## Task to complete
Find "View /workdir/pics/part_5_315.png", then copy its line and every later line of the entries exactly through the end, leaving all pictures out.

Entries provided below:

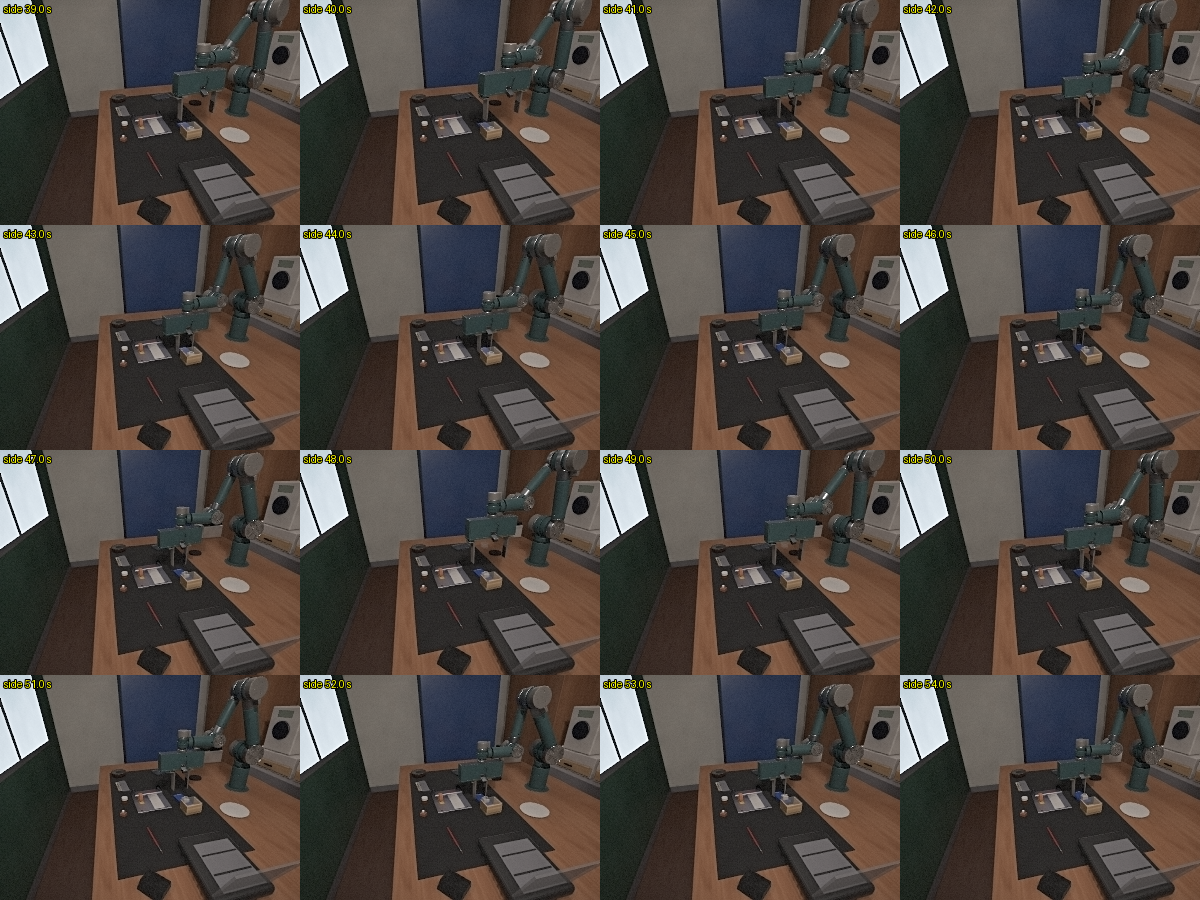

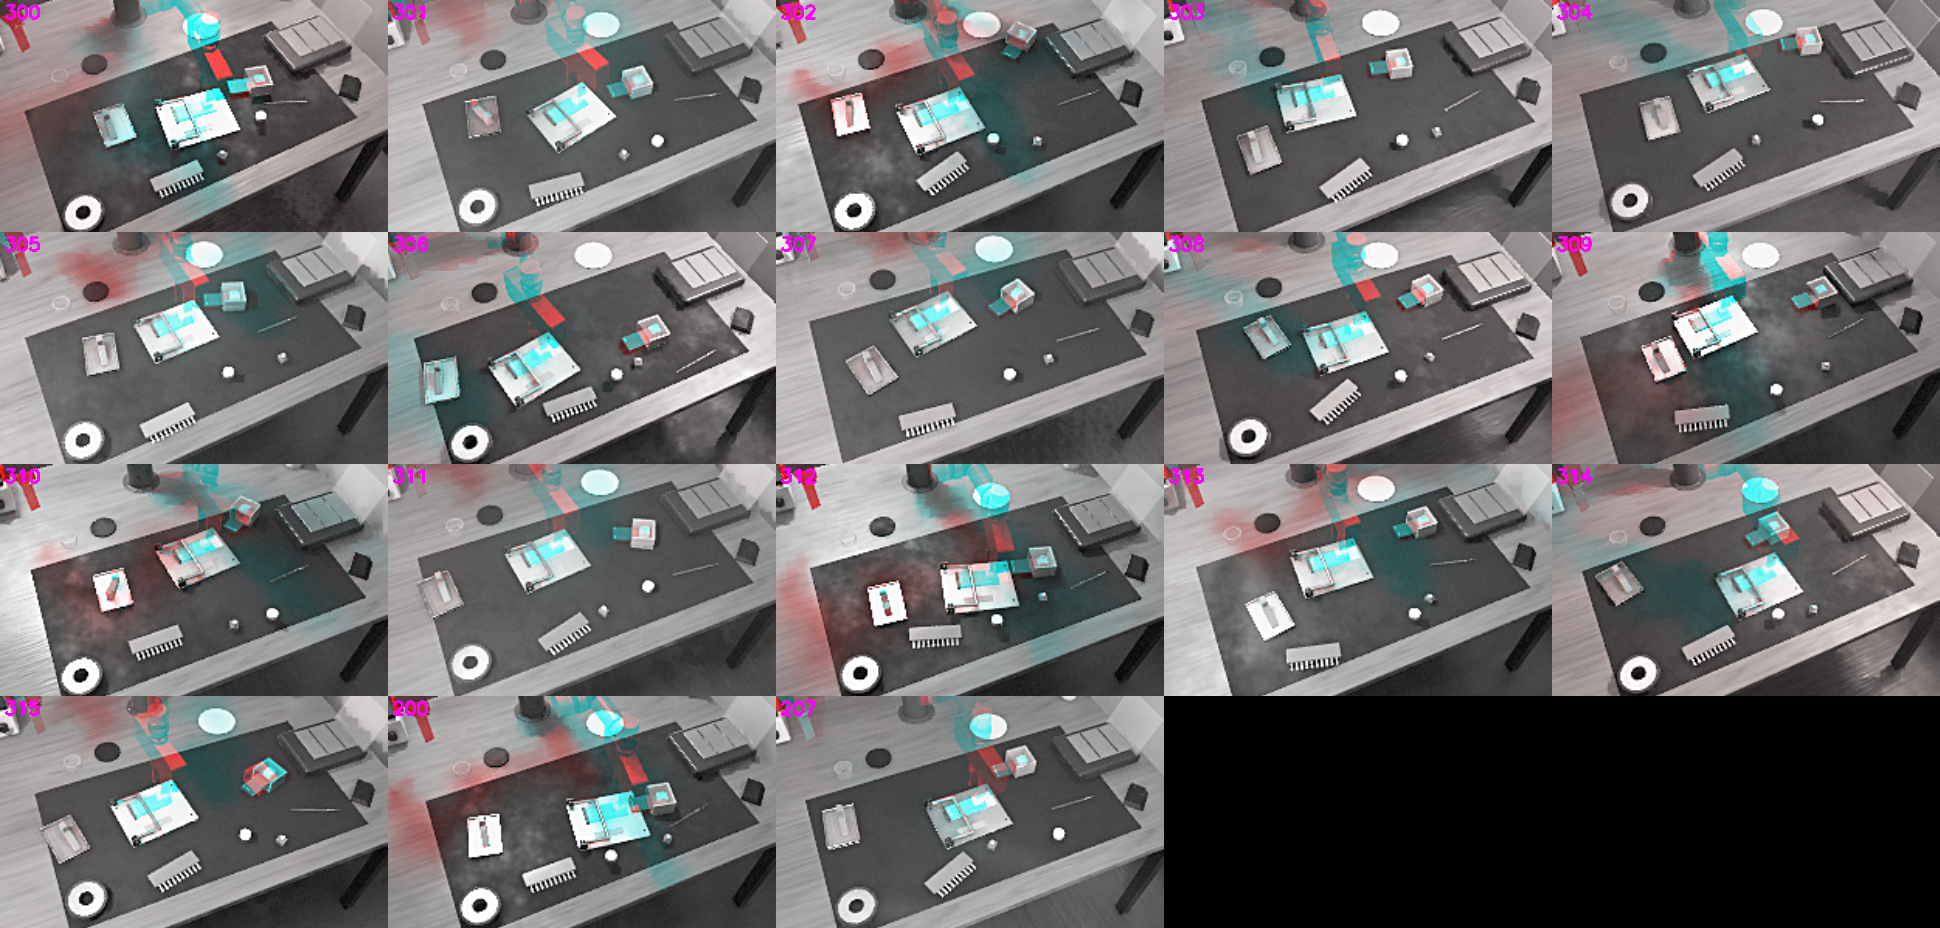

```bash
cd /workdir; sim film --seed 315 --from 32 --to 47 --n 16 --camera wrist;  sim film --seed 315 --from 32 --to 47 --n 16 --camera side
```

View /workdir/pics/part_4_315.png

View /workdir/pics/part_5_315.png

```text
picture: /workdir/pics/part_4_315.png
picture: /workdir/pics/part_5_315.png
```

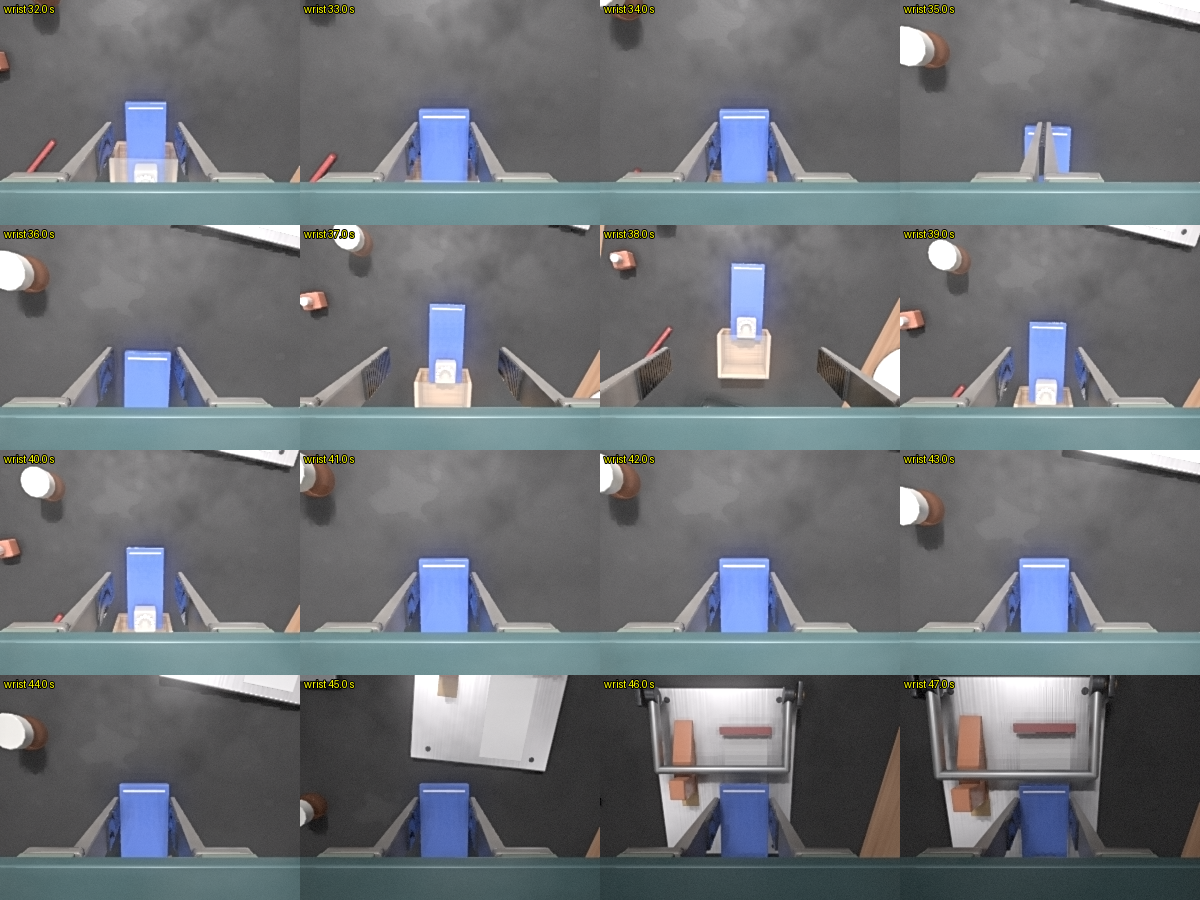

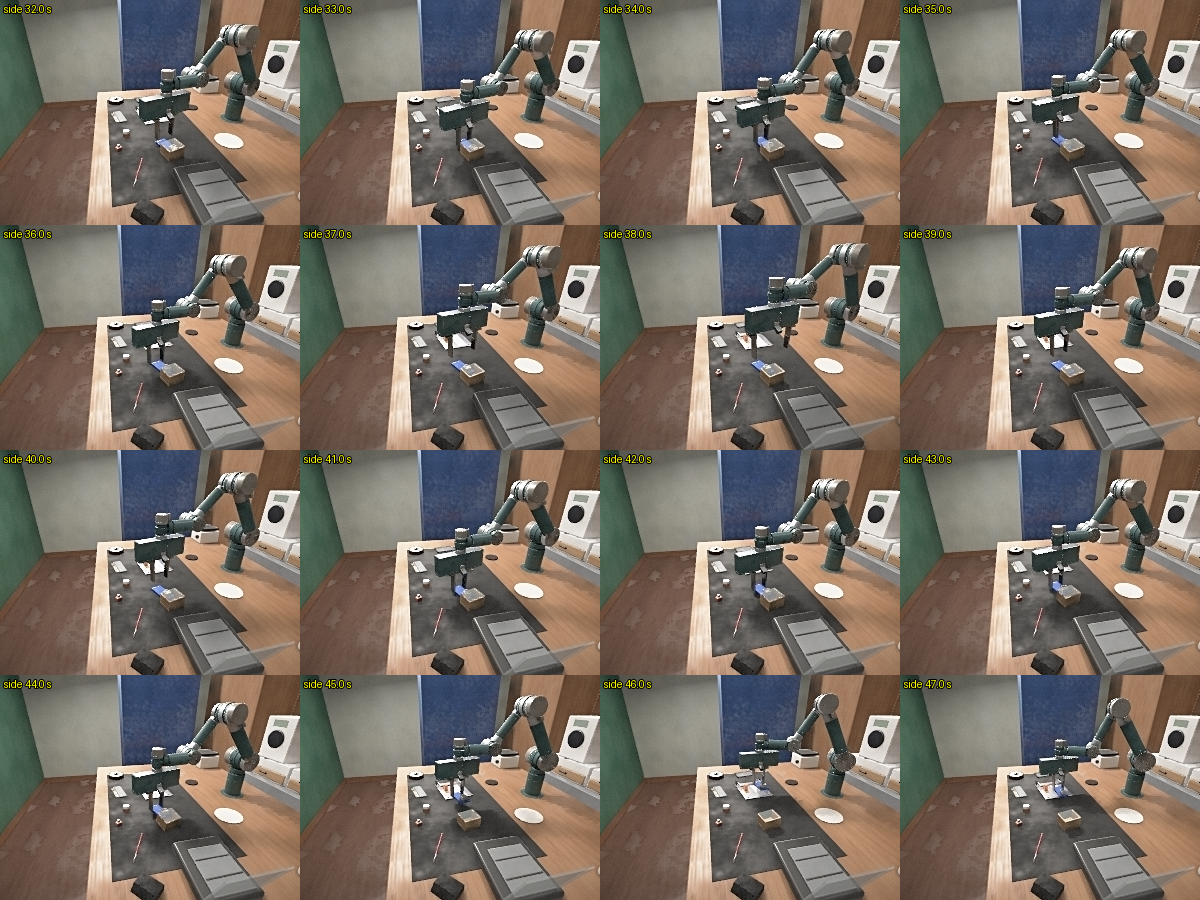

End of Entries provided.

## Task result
View /workdir/pics/part_5_315.png

```text
picture: /workdir/pics/part_4_315.png
picture: /workdir/pics/part_5_315.png
```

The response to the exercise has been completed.